According to official documentation https://keras.io/getting-started/faq/#how-can-i-install-hdf5-or-h5py-to-save-my-models-in-keras

you can do :

first test if you have h5py installed by running the

import h5py

if you dont have errors while importing h5py you are good to save:

from keras.models import load_model

model.save('my_model.h5')  # creates a HDF5 file 'my_model.h5'
del model  # deletes the existing model

# returns a compiled model
# identical to the previous one
model = load_model('my_model.h5')

If you need to install h5py http://docs.h5py.org/en/latest/build.html


This does not seem to work in Keras 2.2.4 with h5py 2.9.0. I get the following error: Anaconda3\envs\synthetic\lib\site-packages\keras\utils\io_utils.py", line 302, in getitem raise ValueError('Cannot create group in read only mode.')
D
Dharman

I was struggling with this error for a bit, and then realized I was accidently using

with open(f'path_to_filename/{filename.h5}', "rb") as file:
    loaded_model = tf.keras.models.load_model(file)

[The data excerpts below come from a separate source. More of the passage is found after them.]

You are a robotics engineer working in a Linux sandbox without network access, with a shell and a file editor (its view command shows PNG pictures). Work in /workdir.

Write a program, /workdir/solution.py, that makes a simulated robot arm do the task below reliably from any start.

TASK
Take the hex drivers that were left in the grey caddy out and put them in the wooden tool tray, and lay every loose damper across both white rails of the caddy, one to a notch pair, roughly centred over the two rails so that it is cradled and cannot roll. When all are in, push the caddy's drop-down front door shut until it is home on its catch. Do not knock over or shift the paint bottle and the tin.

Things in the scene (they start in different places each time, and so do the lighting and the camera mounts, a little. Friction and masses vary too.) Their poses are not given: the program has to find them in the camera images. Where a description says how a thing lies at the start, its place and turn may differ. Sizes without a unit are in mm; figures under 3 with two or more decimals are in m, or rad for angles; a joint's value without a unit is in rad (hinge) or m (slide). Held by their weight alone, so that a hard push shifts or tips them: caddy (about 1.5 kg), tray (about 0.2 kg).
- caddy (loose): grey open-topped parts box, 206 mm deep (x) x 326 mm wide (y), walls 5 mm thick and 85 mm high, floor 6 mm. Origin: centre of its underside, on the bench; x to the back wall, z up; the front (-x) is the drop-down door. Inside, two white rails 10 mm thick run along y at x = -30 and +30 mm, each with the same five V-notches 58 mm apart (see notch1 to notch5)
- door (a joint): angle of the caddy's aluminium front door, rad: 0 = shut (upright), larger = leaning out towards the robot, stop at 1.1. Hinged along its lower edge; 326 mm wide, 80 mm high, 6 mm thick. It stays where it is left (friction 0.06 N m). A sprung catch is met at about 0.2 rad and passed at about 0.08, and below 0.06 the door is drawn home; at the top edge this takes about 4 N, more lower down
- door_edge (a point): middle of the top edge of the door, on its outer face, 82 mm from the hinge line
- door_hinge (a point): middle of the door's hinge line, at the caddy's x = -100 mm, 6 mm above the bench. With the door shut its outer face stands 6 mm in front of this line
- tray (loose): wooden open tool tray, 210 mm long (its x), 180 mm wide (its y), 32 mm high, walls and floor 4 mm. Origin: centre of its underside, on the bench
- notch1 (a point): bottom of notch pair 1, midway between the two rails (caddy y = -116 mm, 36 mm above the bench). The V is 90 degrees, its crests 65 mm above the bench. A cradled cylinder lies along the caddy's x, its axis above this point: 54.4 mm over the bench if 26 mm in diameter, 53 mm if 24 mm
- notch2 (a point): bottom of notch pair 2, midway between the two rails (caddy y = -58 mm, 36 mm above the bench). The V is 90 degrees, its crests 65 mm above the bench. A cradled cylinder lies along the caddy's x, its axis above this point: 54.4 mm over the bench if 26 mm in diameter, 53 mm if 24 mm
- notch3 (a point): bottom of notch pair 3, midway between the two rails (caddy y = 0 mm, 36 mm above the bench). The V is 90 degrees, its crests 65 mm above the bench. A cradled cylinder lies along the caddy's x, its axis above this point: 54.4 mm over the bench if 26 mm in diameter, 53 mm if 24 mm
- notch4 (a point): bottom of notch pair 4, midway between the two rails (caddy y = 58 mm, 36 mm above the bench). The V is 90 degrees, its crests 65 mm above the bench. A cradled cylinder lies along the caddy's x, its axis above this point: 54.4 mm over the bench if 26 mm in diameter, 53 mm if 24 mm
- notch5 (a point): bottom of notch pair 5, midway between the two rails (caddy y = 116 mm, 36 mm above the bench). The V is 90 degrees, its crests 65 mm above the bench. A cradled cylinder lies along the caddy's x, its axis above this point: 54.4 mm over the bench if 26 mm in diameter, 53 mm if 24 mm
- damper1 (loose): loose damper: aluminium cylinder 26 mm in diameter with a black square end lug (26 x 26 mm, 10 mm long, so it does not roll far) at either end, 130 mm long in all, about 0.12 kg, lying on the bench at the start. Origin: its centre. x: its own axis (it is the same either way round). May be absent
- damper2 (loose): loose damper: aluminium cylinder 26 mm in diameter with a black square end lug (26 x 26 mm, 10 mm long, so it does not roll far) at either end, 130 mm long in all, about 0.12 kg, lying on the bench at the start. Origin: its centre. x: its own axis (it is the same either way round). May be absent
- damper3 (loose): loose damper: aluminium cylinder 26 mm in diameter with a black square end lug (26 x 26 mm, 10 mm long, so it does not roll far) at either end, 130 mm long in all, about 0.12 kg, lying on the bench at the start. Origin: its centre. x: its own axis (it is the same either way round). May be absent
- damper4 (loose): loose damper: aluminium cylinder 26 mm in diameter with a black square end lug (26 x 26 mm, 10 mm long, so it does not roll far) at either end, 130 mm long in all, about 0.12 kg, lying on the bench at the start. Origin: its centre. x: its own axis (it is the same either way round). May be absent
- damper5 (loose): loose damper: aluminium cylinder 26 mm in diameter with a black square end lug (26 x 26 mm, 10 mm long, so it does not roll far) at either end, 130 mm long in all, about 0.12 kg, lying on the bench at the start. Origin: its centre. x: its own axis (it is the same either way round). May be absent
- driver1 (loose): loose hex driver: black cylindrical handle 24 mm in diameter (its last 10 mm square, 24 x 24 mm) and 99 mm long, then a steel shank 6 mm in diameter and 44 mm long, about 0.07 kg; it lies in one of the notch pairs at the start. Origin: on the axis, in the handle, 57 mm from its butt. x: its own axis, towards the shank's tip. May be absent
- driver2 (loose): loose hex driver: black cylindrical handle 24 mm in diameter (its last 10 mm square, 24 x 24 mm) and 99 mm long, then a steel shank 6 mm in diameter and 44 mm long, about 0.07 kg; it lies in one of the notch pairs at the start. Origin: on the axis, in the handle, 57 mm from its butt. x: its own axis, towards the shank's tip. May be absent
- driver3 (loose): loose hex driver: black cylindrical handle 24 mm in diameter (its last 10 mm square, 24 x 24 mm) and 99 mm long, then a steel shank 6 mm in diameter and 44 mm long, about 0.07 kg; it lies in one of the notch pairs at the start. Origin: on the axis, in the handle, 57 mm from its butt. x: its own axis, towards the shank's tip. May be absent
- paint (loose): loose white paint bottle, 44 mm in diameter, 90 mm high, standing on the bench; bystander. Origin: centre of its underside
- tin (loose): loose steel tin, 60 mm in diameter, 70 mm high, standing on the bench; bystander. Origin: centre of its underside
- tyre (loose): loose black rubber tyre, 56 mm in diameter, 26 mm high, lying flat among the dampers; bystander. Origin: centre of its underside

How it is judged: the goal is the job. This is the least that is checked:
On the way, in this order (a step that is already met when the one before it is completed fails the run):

Whereas this syntax isnt intended to be used with this load model function,

The normal way of just writing this, worked for me

loaded_model = tf.keras.models.load_model('path_to_filename/filename.h5')

T
TRINADH NAGUBADI

I done in this way

from keras.models import Sequential
from keras_contrib.losses import import crf_loss
from keras_contrib.metrics import crf_viterbi_accuracy

# To save model
model.save('my_model_01.hdf5')

# To load the model
custom_objects={'CRF': CRF,'crf_loss': crf_loss,'crf_viterbi_accuracy':crf_viterbi_accuracy}

# To load a persisted model that uses the CRF layer 
model1 = load_model("/home/abc/my_model_01.hdf5", custom_objects = custom_objects)

there is no model.save(). There is only model.model.save(). And loading this model back and using it in the original created model way leads to errors. The loaded object is
I got a 404 on that link
@TRINADH NAGUBADI, Update the link please, the page does not longer exist.